31 October, 2006

Series: Downside of Japanese Education

Sorry about going off track yesterday :p
Anyway, going back to the educational issue thingy I’d been writing about – more and more schools have been proven “guilty” for not giving their students enough compulsory credits, not that they weren’t aware of and made mistakes, but actually acknowledge their intended “mistakes”. The result of this mess so far, is more than 80,000 12th graders across the country not being able to graduate from high school. So far, the number of schools in question has risen to 460 schools in 46 prefectures (out of 47).

Some cases are worse than others: some of the schools out of these 460 were getting away with faking not only one compulsory subject but several. One of these, where they tried to fake the reports in four compulsory subjects, has to give their seniors 350 50-minuite-make-up-classes by the end of next March, but because there are only about 150 days left so even if they gave 100-min-lectures seven days a week they’ll never be able to give their students the credits they need.

All of the TV shows and news feature this issue most times as headlines these days, and when they interviewed people around town and 80% of their replies were that the national government should come up with a relief measure because these students are just way too pitiful.

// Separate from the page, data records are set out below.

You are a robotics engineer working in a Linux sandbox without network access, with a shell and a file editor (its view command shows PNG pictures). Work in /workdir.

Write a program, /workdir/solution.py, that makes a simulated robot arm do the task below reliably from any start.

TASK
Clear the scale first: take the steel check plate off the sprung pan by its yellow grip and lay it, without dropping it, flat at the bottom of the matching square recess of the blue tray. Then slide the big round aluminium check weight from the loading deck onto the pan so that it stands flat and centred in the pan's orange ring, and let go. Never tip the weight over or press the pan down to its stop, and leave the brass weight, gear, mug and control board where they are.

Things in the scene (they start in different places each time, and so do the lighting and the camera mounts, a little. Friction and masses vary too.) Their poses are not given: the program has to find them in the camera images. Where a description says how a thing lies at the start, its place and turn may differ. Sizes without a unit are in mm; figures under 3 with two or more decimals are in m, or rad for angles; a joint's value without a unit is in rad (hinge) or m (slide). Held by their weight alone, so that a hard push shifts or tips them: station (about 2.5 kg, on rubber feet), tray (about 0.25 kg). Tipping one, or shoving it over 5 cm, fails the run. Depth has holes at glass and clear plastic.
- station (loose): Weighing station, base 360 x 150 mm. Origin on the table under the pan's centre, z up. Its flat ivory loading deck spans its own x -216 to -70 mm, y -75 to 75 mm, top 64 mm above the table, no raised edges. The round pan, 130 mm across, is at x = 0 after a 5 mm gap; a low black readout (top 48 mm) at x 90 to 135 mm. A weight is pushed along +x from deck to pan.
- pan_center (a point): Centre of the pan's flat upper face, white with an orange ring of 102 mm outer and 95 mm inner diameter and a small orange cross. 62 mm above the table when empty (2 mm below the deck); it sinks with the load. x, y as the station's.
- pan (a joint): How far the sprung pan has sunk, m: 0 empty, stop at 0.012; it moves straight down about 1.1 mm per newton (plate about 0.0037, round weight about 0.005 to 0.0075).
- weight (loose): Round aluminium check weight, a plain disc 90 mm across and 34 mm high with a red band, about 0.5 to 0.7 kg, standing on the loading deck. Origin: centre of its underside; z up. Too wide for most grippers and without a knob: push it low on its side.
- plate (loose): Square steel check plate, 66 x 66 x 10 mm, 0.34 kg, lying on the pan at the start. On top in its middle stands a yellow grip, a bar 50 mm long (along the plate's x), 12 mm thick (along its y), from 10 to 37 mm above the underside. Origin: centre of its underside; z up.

True, it’s nothing but pathetic that these kids can’t graduate because of the school even though the kids weren’t doing anything wrong within the schools’ standards. It’s not like they didn’t choose the courses they needed to, they couldn’t.

If you can’t graduate from a university or college because you overlooked a credit or two it would be your own fault because you’re the one to keep track of credits, but this case, it’s completely the corruption of the schools.

On the other hand, it would also be unfortunate if the gap in college entrance preparation widens between schools that cheated and did not, because it’s unfair. Puzzling.

So this news has been enjoying heated discussion for a while now along with the bullies, and now a principal of one of the cheater schools committed suicide a couple of days ago.

It’s really sad that the word “suicide” comes up in the news so often, even more so considering the stage and causes of these suicides are schools – places for education. There was also a murder inside the school, too. What is happening with education? What kind of “relaxation” has “relaxed education” brought upon our society?